There are many SEOs complaining that the cache date shown by Google is very outdated. Heck the date shown for this site is April 2nd, which is a 10 days ago. But Google’s John Mueller is telling SEO’s not to worry about it.
Here is a screen shot of the cache for my home page:
But like I said, Google is still indexing our content here, still ranking it in search and still sending us traffic to our new stories.
Many sites are impacted by this date bug, but again, I doubt it has any impact on their indexing or ranking. John Mueller of Google said on Twitter “The date on the cached page doesn’t really mean much.” He told SEOs to ignore it, it is not indicative or crawl rates and doesn’t mean quality or not. The date is usually indicative of the last crawl date but clearly here, there is a bug.

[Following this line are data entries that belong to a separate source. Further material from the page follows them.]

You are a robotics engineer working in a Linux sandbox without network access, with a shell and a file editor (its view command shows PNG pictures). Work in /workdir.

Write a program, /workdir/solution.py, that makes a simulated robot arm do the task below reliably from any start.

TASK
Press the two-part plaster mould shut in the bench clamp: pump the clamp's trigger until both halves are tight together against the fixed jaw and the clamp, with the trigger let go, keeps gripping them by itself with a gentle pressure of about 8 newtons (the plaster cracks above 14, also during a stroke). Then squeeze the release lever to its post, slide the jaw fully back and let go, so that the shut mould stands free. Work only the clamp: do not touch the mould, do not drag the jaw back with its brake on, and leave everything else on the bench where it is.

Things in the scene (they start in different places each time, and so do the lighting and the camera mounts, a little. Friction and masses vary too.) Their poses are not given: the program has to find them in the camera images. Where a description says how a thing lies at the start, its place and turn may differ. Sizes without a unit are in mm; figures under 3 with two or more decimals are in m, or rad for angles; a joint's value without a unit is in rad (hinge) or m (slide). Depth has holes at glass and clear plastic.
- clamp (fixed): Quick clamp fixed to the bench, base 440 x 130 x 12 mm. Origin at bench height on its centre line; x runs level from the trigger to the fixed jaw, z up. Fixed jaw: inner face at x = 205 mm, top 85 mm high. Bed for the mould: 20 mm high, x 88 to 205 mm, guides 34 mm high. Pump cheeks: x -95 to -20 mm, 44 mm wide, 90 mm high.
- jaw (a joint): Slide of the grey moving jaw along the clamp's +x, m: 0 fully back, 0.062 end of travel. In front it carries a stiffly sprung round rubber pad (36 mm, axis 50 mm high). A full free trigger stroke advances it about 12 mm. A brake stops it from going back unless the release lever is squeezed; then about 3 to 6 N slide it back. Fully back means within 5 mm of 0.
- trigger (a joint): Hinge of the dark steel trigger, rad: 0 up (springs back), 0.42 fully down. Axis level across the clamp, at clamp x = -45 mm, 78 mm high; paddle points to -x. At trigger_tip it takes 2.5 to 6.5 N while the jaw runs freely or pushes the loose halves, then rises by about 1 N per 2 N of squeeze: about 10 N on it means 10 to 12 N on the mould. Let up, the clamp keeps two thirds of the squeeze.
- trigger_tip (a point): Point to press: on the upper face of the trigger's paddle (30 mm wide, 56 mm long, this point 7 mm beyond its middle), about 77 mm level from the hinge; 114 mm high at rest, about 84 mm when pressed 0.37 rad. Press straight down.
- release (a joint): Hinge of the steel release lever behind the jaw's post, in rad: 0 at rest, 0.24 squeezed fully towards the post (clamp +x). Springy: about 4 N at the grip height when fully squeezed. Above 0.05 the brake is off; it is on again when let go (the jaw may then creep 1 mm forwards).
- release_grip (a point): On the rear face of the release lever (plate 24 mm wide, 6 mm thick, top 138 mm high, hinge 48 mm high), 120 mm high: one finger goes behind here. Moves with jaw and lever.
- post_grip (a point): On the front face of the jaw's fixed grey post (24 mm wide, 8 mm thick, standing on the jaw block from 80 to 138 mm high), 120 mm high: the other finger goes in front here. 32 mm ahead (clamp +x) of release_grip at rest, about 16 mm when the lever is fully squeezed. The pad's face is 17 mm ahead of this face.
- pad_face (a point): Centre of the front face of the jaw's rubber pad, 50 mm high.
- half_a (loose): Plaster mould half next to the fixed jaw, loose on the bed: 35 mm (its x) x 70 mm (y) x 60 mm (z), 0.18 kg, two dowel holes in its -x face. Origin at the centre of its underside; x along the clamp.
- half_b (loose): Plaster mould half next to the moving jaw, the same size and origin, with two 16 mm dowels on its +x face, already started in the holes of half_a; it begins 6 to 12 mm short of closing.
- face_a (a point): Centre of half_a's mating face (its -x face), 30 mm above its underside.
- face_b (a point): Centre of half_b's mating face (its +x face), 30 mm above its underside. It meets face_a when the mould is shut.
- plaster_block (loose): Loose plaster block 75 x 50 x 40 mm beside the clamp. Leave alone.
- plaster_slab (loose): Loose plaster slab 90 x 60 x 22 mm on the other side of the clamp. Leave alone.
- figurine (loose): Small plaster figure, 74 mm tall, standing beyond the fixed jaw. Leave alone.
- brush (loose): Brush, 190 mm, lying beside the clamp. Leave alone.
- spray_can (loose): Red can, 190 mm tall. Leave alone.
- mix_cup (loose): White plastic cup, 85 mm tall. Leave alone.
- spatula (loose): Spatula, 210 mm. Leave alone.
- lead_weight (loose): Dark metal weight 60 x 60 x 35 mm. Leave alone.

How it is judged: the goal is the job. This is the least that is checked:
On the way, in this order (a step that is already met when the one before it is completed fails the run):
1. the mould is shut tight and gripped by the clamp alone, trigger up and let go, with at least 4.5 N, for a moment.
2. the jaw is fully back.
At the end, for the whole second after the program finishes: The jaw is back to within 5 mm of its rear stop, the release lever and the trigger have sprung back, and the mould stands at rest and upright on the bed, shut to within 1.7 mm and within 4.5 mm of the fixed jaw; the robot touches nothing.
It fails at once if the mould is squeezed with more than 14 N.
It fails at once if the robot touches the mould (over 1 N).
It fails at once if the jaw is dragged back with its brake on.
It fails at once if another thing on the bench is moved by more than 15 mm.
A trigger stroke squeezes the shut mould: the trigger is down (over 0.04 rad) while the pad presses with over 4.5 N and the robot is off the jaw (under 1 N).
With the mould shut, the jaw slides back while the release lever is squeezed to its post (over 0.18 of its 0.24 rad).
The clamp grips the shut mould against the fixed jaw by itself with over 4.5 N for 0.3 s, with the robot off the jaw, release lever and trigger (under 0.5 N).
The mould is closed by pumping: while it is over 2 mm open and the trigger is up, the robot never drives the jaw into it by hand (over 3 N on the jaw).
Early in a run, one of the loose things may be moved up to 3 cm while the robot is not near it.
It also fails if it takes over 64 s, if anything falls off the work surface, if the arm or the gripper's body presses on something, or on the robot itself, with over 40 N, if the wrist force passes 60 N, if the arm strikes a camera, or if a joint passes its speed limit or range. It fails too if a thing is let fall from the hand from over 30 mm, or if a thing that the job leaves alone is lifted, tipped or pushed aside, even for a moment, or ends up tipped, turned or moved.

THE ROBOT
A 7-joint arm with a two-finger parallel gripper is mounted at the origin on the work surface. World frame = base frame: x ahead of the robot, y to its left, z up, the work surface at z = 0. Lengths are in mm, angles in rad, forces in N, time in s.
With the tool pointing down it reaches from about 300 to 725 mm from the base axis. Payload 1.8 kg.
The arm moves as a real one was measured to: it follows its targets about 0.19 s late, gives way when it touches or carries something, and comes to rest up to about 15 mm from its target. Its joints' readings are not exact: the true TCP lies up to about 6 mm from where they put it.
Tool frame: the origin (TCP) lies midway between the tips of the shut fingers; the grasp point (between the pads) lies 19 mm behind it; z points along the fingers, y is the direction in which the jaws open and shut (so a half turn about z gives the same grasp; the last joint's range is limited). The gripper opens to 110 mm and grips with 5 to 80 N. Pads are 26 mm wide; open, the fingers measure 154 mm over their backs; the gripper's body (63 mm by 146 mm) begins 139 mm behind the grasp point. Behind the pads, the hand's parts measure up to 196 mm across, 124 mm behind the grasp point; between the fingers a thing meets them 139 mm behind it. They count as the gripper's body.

Google’s cache date had bugs in the past, so this is not new. I would not be concerned.
Here are some of the complaints:
Same site that experienced the de-indexing issue is seeing no caching since end of March despite re-crawl requests.
— Rick Power (@rickpower) April 11, 2019
Not sure how no one is talking about this, but Google has completely stopped caching pages after March 31, 2019. All new domains have the “cache error” and no cache exists.
Don’t believe me? Check https://t.co/Cymj1dwZ0U cache date. @rustybrick
— SEOwner (@tehseowner) April 11, 2019
I’m seeing this with our site – new pages aren’t cached at all, everything else is dated 31 March
— Catherine Newman (@cathy867) April 11, 2019
The date on the cached page doesn’t really mean much.
— 🍌 John 🍌 (@JohnMu) April 10, 2019
Again, I wouldn’t worry about this too much.